Тишина в саду. Даже кузнечики будто замолкли. Вадим, закинув руки за голову, смотрит в небо. Оно, от синевы, кажется особенно высоким. «Зачем я ее люблю?» — думает он: «Ну что, ну что из этого может выйти? Разлюблю? Нет, наверно никогда, и не хочу, и не желаю, и не могу… это уж наверно. Самое ужасное, что мне только пятнадцать… четырнадцать лет. Если б я был большой, я бы сейчас женился на ней… то есть если б она меня полюбила, конечно… все-таки можно бы тогда надеяться, что есть исход. А теперь безысходно. И глупо мечтать, что, вот мол, когда я вырасту… Ребячество. Может, мы все умрем к тому времени…».
Так он полудумал, полумучился, сам не зная, грустно ему, больно, или сладко… Шаги в близкой тополевой аллее прервали эти размышления. Сел, прислушался. Кто это? Разговаривают. Вадима не видно, но и ему не видна, или чуть видна, аллея, теперь, к вечеру, еще потемневшая. Шаги ближе. Нет, не разговор: говорит тихо, почти шепотом, один. Вдруг Вадим уловил французское слово. И в ту же секунду узнал голос. Узнал — и не узнавал: такая была в нем горячая, дерзкая настойчивость и еще что-то… слов Вадим не различал, да и нужды не было, они и так угадывались. Другой голос, испуганный и нежный, произнес что-то и вдруг оборвался на тихом вскрике. Шорох, легкие, убегающие шаги, но за ними другие, быстрые, твердые… И все кончилось.
Все кончилось, сразу, но Вадим не сразу все понял. Понимание входило в него медленно, тяжело. Ничком лежал в траве. Не плакал. Эти три минуты что-то сделали с ним огромное. Что-то перевернули в нем, и внутри было теперь непривычно холодно и непривычно ясно.
Пришел домой к ужину. Очень спокойный. Агаты не было: «У нее мигрень», — сказали Маня и Миля. «От жары, верно», — заметил отец. Он был, как всегда. Как всегда прошел, перед чаем, в свой угловой кабинет, с маленьким балкончиком, прямо в сад. Вадим остался. Но через несколько минут вдруг, молча, последовал за отцом в кабинет; это уж было совсем не как всегда.
Рассеянно-ласковая улыбка, даже не удивленная.
— Тебе что-нибудь нужно, милый?
— Да, нужно.
Если бы Вадим хоть на секунду усомнился в себе, в своем решении в том, что надобное должно и будет сделано, — еще неизвестно, как бы дело кончилось. Но Вадим ни в чем не сомневался. И сказал, не понизив голоса, кратко:
— Папа. Ты влюблен в мадемуазель Агату. Если влюблен, и если она согласится, кончи с ней по-хорошему. Я так решил. Обижать ее, все равно, я не позволю.
— Что-о?
Валериан Михайлович быстро поднялся. Они стояли теперь лицом к лицу, оба почти одного роста, с одинаковыми, крепко сдвинутыми, черными бровями. Эти полминуты, когда они так стояли и молча глядели друг на друга в глаза, для Вадима были, пожалуй, не менее важны, чем недавние три минуты около тополевой аллеи.
Но кто-то пробежал мимо, по коридору, засмеялись дети…
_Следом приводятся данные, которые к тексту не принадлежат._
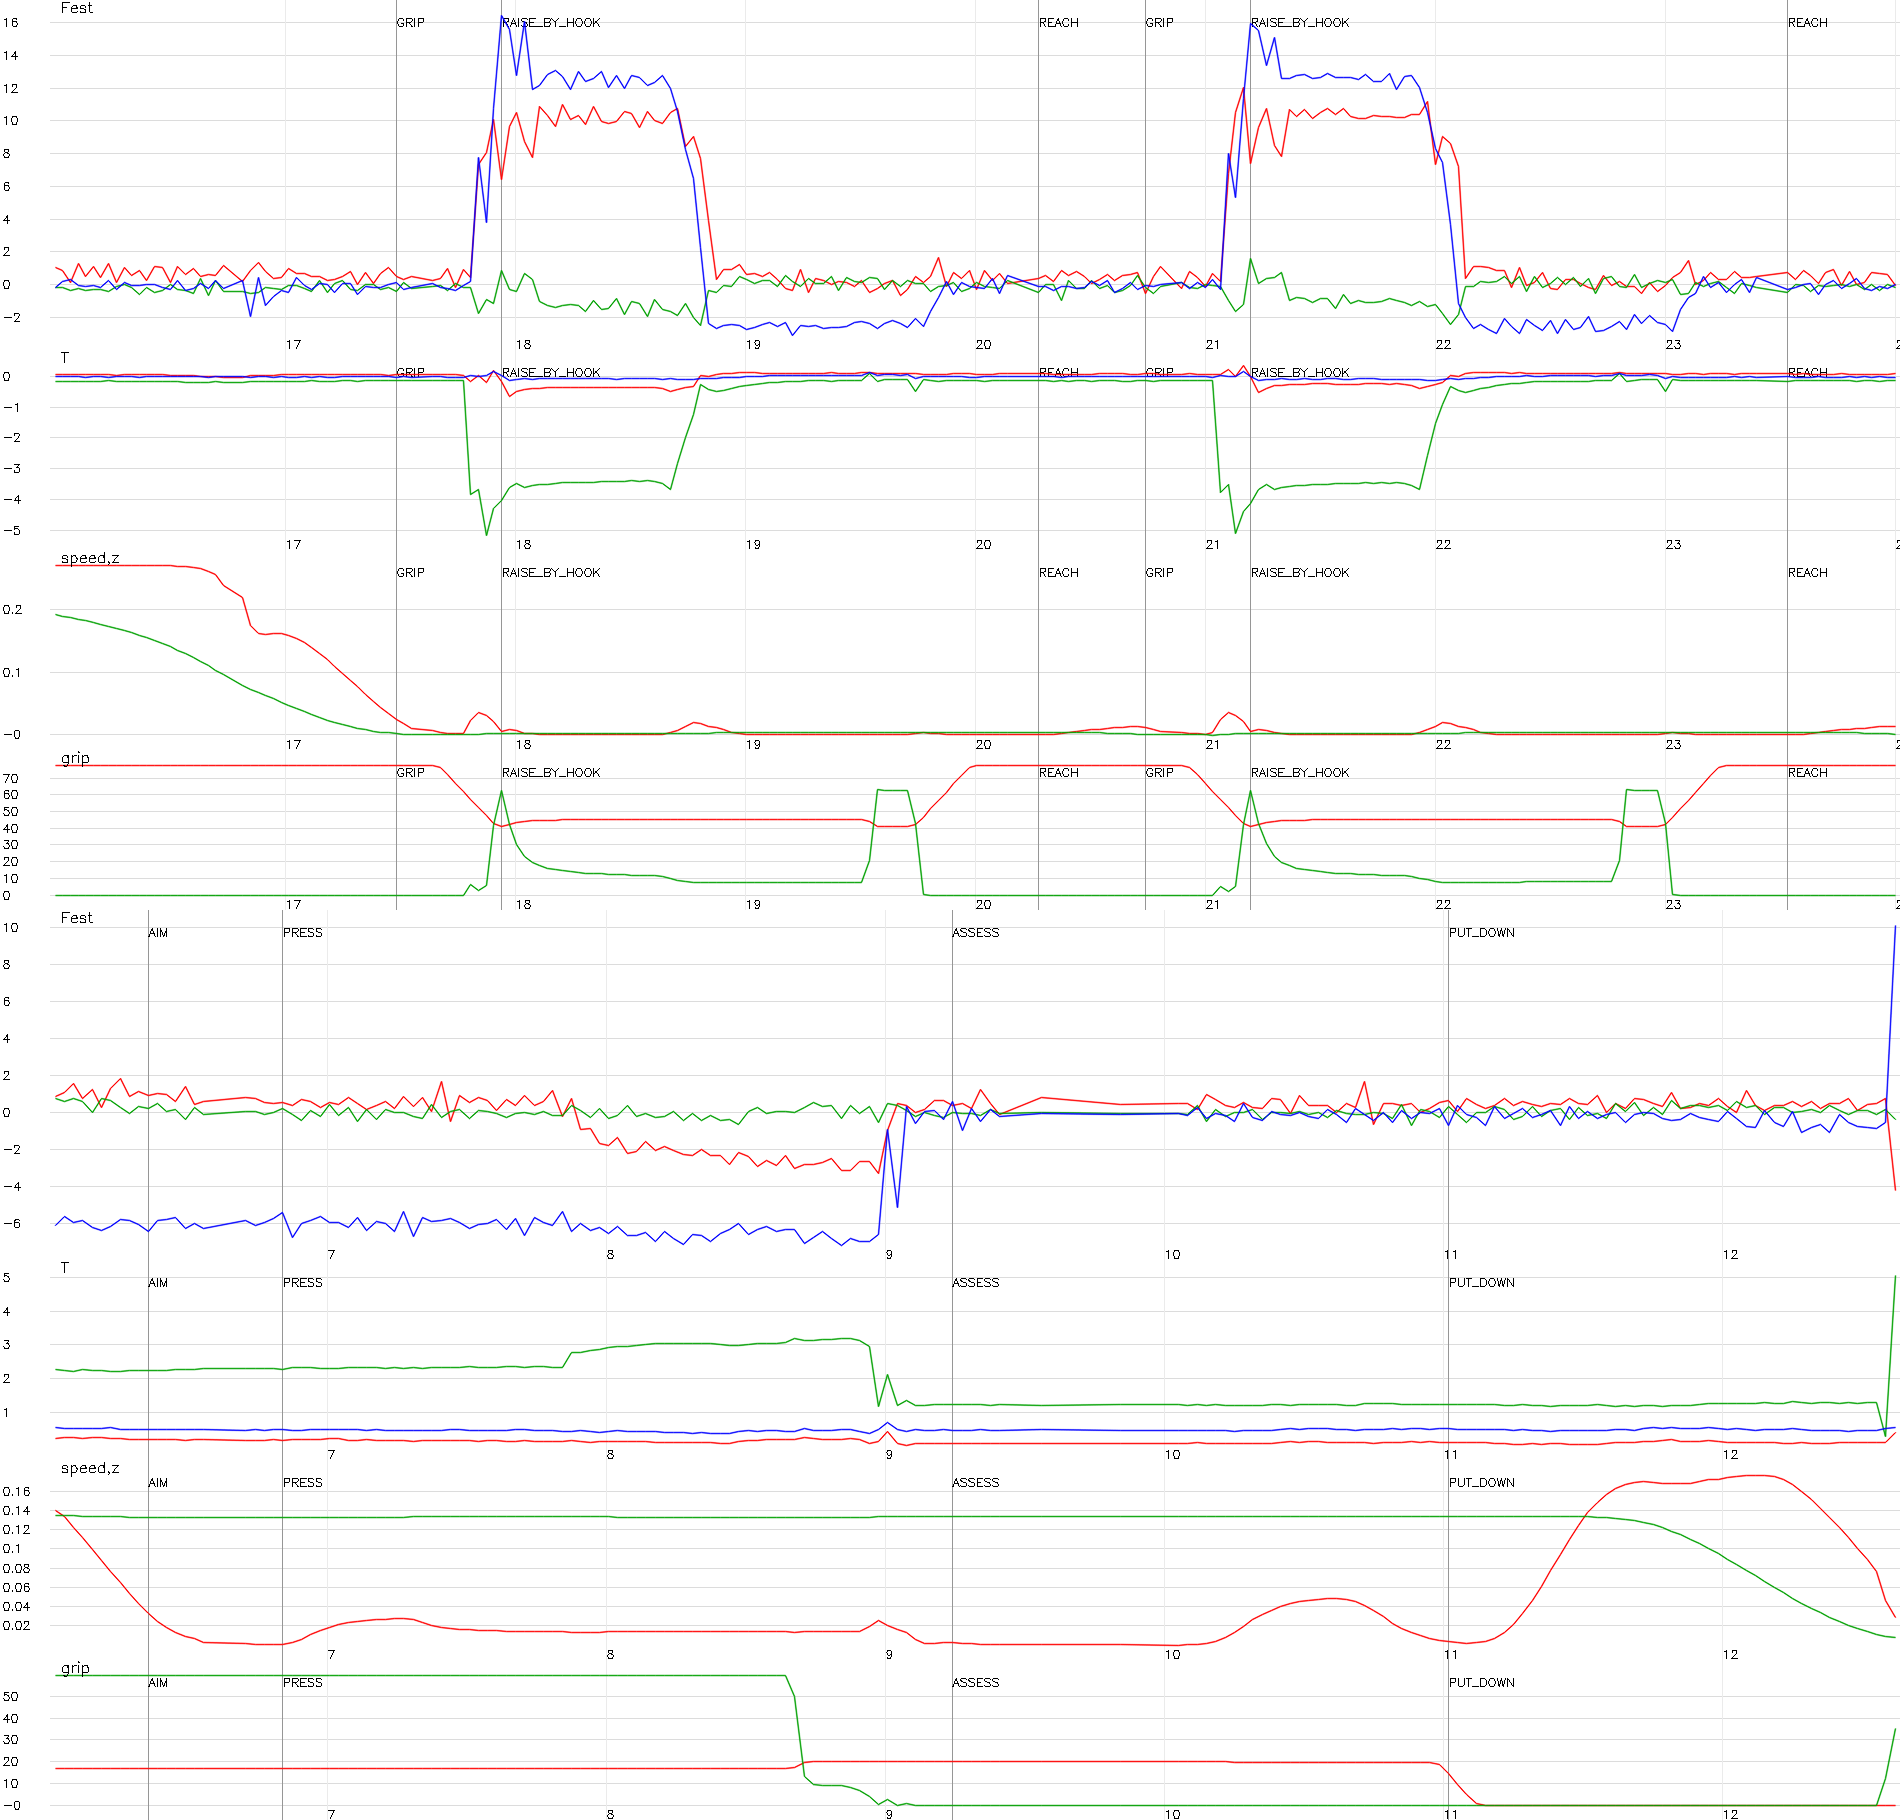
— Идем в парк, — сквозь зубы, проговорил Валериан Михайлович, сжав руку Вадима, повыше локтя, сильными пальцами. Вдвоем, спустились они со ступеней углового балкона и пропали в теплой и душистой ночной черноте.
И удивилась же Филевка: Валерьян-то Михайлыч ихний на мамзели женился! И обвенчался словно крадучись: поехали, без барышен, с панычем с одним, утречком, после Успенья, в Бобринскую церковь, окрутились, да тем же махом назад. Грицько и тот «не чуял», пока туда их вез. Тетя Пратя, узнав, так и села, заплакала. Слыхали потом, Усти-нье жаловалась, грозилась со свету «Агашку» сжить, на что Устинья резонно отвечала: «Чого ще! От той госпожи обиды не буде, нехай живет!». Девочки были в восторге: как интересно! Своей матери они не помнили (как и Вадим), а мачехой Агату не признавали, — ведь это все та же m-lle Агата!
К удивлению Вадима, Тихон принял женитьбу барина на «чужачке» (и еще «из ведьм») с видимым удовольствием. Это скоро объяснилось: заводил-заводил речи о дурах, «пустое слово им скажешь, она уж рога свои напялила», а в конце вышло наружу: Василисин жених он и есть, сам Тихон. С презрением фыркал, когда тетя Пратя говорила, что его, «москаля», здешние парни за Василису побить собираются: «Русский человек ничего не боится».